En mis estanterías se alternan tanto elegantes ediciones de tapa dura cargados de ilustraciones a sencillos libros de bolsillo cuyas páginas amarillas y tapas arrugadas dan fe de su uso, que no maltrato.

    Tanto unos como otros representan algo importante, sin desmerecer su procedencia.

Saco un volumen al azar y sonrió al recordar los buenos momentos que me regaló décadas atrás. Este, en particular, recuerdo haberlo leído en tres ocasiones. Me pregunto si tendré ocasión de volver a leerlo al menos una vez más en lo que me queda de vida. Ciertamente lo dudo, y eso me apena mucho. Pues en el caso de volver a leer esa formidable novela debería de hacerlo en formato digital, ya que mi vista cansada y mi presbicia hacen que me cueste cada vez más recurrir a mi adorada lectura en papel. Hago un cálculo mental sobre el peso de los libros en total y me asombra comprobar que almaceno varias toneladas de papel en pocos metros cuadrados. Instintivamente recuerdo la historia de un japonés que coleccionaba miles de mangas en su casa hasta que el suelo cedió bajo su peso ¿Podría yo mismo acabar pereciendo sepultado por el peso de mis libros? Bueno, supongo que hay muertes peores.

    Vuelvo a colocar el libro en su lugar de la estantería y aspiro el aroma característico de los libros.

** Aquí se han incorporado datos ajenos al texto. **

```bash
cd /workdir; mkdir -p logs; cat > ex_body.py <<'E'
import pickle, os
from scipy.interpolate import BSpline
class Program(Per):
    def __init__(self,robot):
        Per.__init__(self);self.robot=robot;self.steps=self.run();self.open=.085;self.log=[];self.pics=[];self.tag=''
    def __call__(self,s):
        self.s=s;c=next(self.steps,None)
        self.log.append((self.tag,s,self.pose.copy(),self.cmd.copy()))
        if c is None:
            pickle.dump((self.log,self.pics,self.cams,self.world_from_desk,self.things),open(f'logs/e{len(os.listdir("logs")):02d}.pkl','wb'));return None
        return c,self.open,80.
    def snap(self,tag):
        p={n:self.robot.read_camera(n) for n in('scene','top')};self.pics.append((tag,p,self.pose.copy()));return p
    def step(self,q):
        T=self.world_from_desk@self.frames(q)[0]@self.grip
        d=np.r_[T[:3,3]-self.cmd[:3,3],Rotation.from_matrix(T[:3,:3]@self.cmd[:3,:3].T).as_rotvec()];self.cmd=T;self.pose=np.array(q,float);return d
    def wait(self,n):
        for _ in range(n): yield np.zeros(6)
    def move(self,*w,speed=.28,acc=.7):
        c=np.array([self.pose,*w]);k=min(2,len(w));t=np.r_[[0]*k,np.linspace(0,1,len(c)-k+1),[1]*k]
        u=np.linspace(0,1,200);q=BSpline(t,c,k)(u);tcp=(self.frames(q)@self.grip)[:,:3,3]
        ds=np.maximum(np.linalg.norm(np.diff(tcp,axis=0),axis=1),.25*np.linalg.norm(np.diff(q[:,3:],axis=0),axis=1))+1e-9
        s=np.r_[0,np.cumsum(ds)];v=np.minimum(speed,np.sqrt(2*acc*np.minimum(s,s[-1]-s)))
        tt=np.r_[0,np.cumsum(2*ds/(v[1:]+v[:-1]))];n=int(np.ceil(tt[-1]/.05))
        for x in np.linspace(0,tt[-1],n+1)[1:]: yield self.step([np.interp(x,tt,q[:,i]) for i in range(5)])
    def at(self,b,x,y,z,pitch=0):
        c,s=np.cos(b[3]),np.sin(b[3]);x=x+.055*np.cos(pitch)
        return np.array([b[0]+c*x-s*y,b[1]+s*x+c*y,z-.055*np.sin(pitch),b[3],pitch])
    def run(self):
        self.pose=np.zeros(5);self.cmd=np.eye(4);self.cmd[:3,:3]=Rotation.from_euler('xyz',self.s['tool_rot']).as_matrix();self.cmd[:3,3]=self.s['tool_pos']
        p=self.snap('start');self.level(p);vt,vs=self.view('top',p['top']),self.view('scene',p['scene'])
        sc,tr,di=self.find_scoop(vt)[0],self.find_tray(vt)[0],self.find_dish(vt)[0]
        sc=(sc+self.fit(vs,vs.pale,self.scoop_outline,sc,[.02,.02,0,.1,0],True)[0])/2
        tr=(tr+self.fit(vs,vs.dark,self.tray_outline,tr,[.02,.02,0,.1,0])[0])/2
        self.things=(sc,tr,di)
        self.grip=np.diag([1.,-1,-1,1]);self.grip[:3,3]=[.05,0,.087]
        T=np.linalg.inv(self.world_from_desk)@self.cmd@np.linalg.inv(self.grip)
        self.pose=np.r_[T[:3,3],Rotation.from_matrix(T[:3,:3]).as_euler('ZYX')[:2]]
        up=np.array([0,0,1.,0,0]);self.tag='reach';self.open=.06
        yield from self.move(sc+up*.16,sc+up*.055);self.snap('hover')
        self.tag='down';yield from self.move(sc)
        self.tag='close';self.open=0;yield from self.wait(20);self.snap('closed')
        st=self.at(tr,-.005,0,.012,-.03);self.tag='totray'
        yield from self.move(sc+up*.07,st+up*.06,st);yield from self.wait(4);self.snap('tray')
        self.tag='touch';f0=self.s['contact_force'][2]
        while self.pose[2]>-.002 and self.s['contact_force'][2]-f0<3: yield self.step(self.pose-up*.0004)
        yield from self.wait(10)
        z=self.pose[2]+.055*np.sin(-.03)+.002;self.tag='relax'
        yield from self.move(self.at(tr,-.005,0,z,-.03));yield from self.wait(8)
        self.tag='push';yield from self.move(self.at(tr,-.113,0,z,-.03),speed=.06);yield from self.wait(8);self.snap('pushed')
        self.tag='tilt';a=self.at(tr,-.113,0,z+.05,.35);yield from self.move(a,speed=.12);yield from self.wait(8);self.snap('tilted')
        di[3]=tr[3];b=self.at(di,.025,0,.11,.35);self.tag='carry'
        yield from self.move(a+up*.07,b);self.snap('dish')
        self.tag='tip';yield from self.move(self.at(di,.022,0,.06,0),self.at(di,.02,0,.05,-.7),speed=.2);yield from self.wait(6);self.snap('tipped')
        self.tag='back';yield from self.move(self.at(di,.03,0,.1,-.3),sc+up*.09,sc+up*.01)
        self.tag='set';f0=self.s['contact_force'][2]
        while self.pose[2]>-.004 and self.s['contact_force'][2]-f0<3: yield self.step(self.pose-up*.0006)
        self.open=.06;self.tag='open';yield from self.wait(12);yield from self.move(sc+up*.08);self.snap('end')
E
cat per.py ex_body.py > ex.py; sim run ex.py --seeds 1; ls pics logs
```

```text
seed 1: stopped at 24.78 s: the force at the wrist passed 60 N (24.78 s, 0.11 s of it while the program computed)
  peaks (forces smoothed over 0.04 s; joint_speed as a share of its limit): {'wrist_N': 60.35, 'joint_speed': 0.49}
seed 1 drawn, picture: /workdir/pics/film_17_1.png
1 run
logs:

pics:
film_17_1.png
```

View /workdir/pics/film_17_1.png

En conjunto, mi colección se me antoja como una jaula llena de hermosas aves. Un deleite para mí, una cárcel para ellos. En alguna ocasión he pensado en donar una parte de ellos, pero aun a sabiendas que seguramente no volveré a leerlos, me cuesta desprenderme de ellos.

    En el fondo, me avergüenza reconocer que parte de mí se siente orgulloso exhibiéndolos en mis librerías, como si de trofeos se tratara. Eso sin contar la parte nostálgica, pues muchos de ellos fueron regalos de personas importantes para mí. Y esta colección aumenta año tras año amenazando con crearme serios problemas de almacenamiento en un futuro no muy lejano. 

    ¿Me atreveré en algún momento en dar el paso de liberar a mis libros? ¿Seré capaz de darles una segunda oportunidad de ser leídos por otras personas? De momento, siendo realista, me temo que no seré capaz. Y quizá, poco a poco tenga que hacerme a la idea de que tengo un importante síndrome de Diógenes Literario.